How many of the 53 bad months have you endured in your investing career so far? How many more do you think you will endure in the future. Now replace bear market with bad month in that last sentence.

I prattle on about having something in place to try to take defensive action if a bear market looks like it is coming. The entire point is to remove emotion from the equation. Look at a long term chart. If you first invested 20 years ago to the day (so right before the crash) with a long term time horizon and literally never sold anything (assumes index funds) you have endured wars, bubbles, terror, various financial crises and you have made a fortune–way ahead of inflation.

So if you can actually smooth out your ride all the better, but it isn’t even necessary for success.

I can think of no reason why the next 20 years should be any different so worrying about a bad month becomes incredibly unproductive and depending on the person even physically harmful.

10 Comments

  1. Roger

    I absolutely agree with your message, and second your big picture, long term perspective.

    I do have one small quibble with your last statement. An argument can be made that starting valuation is very different today than 1987 (or any point in history really except late 1990s).

    There are a lot of ways to measure this (P/B, normalized P/E, P/S, etc.) but we are clearly in a different and much higher valuation regime than in the past. It seem to me that either it’s different this time so valuations can stay higher, or valuations will mean-revert. If you believe the latter, it would be prudent to subtract from return assumption over whatever time frame you think is reasonable (e.g. at least 5 years) it will take.

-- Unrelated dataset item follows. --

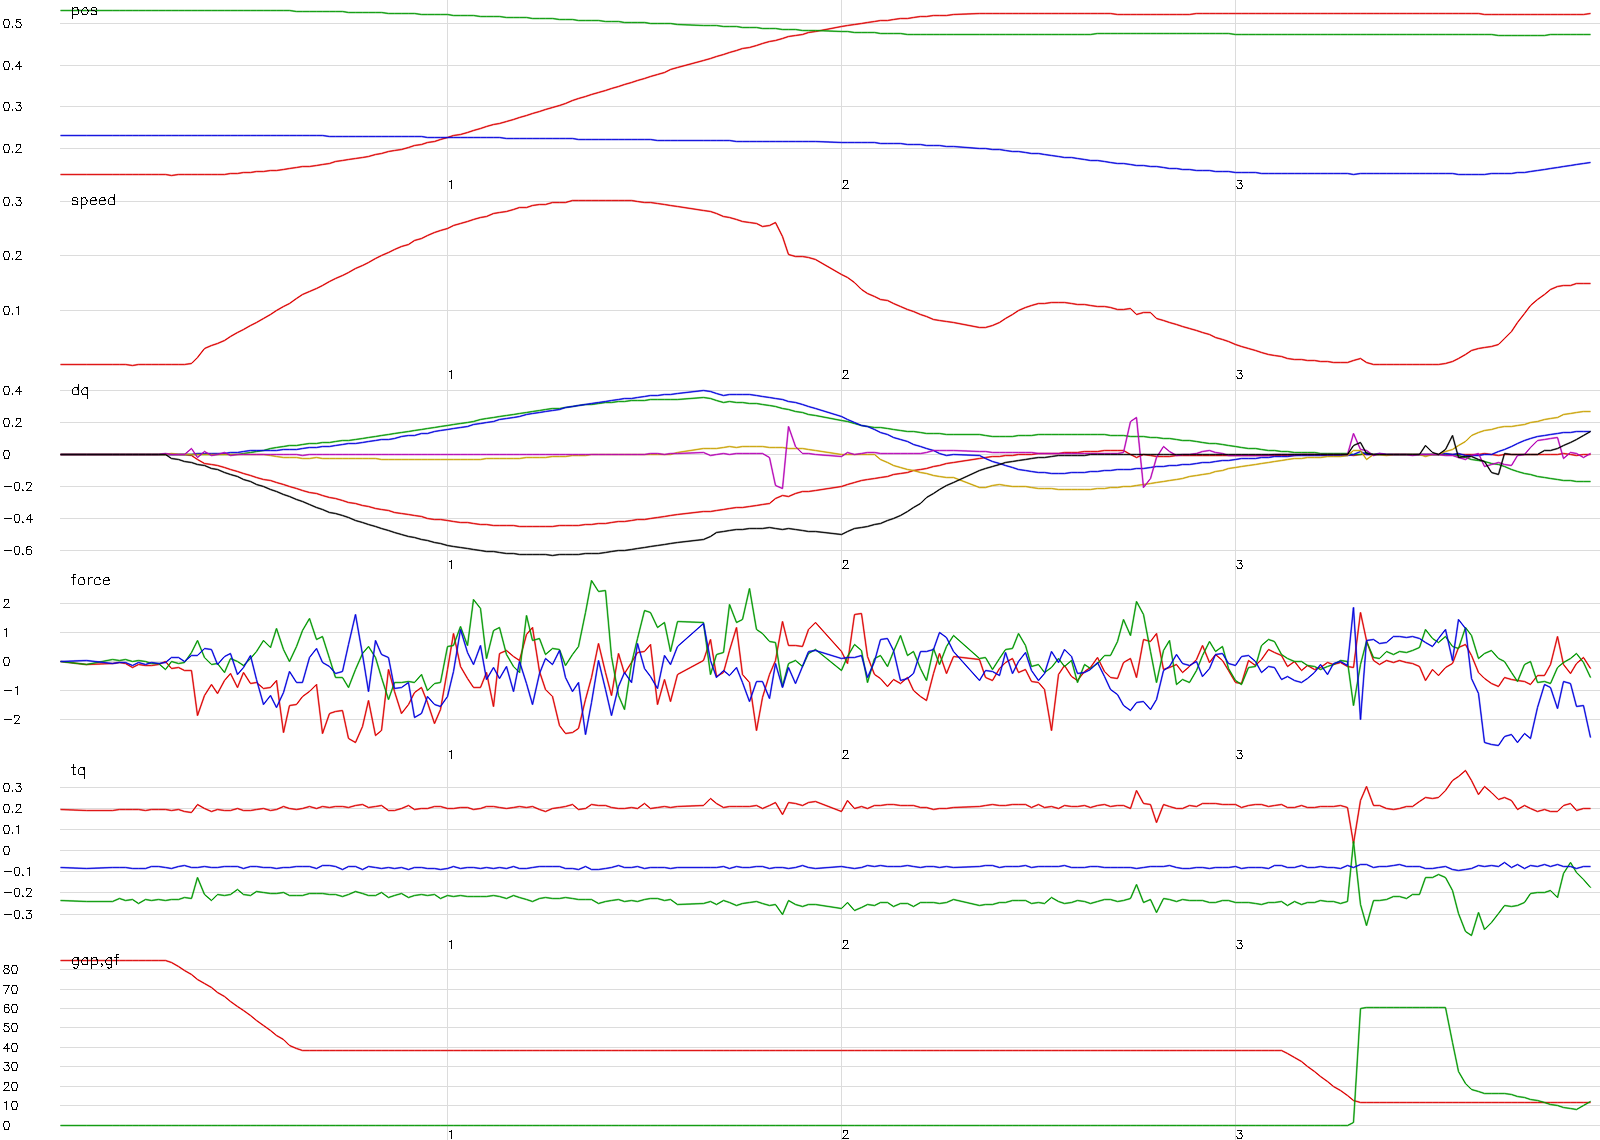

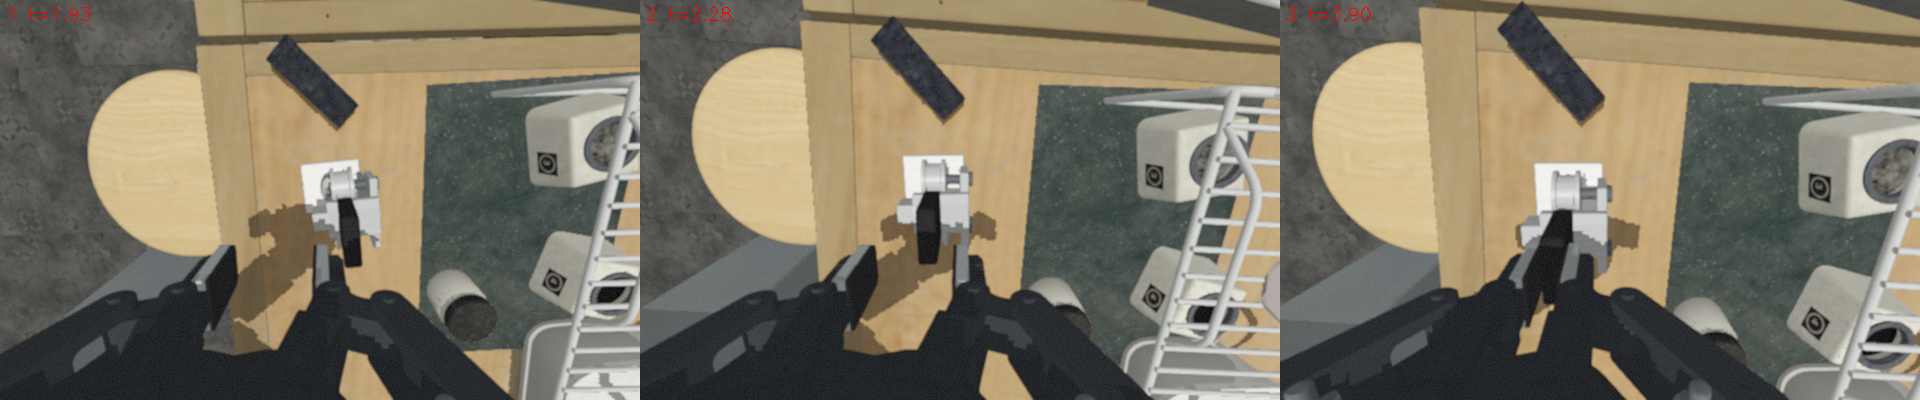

    None of this invalidates your point that short term volatility is irrelevant, but I think long term return assumptions should properly account for one’s views on current valuation. And if mean reversion happens in next 12 months, downside could be significant. Investors should be mentally prepared for at least that possibility.

    Michael

    Reply
  2. I get tired of anyone who uses the 20 year story. Sure if you have 20-30 years. What about 5-10 years? Do what you have to protect your principal. Don’t listen to investment advisors or the media. Be your own manager and learn to make the decisions for youer money.

    Reply
  3. Ron,

    I have touched on this before–time horizon is what it is and then it comes down to proper asset allocation.

    5-10 years though? are you 90? if you are 70 and healthy you have a longer time horizon than you think. Same with 80 for that matter.

    Reply
  4. “I can think of no reason why the next 20 years should be any different…”

    You have got to be kidding. Please relook at household debt from the Fed. It has roughly doubled relative to income.

    All bubbles are debt bubbles. Remember Nasdaq 5000? Expect to see that anytime soon?

    The Fed solved the Nasdaq bubble by creating a housing bubble (look how debt increase at an increasing rate since 2000).

    The Fed has tough choices here and it is not yet clear what they will do . But trust me you can not have an ever increasing debt bubble without consequences.

    Easy Al left the Fed. The last 20 years was the best 20 years for the markets ever. The next 20 years will be different.

    How different? I do not know. I do not know if the Fed will switch from using the Fed funds rate to the discount rate. If they stick with the Fed funds rate will they be as easy as easy Al (I doubt that).

    The story is currently unfolding. It is difficult to read the tea leaves right now. But I expect things to be different.

    If they continue with the policies of easy Al the house hold debt bubble will eventually pop. Trust me it will be different.

    That does not mean the sky will fall.

    BTW, maybe you should read Hussman again for some near term understanding.

    Also, COMPLACENCY proved again by such a statement.

    Reply
  5. I went and saw the movie Superbad yesterday. What a hoot. It’s perfect for this kind of market. Funny & Profane. Tom in Indy

    Reply
  6. John writing this. To the reader who said to read Hussman for a reality-check. Here is a passage from Hussman’s 27 August article:

    “Still, my impression is that investors are easily worried by the possibility that “this time it’s different,” and by the belief that normalized P/E ratios and the like haven’t “worked” in the past few years. On that issue, it’s essential to recognize that valuation is not a short-tem timing tool, but has its primary effect on market returns over periods of 7-10 years and beyond.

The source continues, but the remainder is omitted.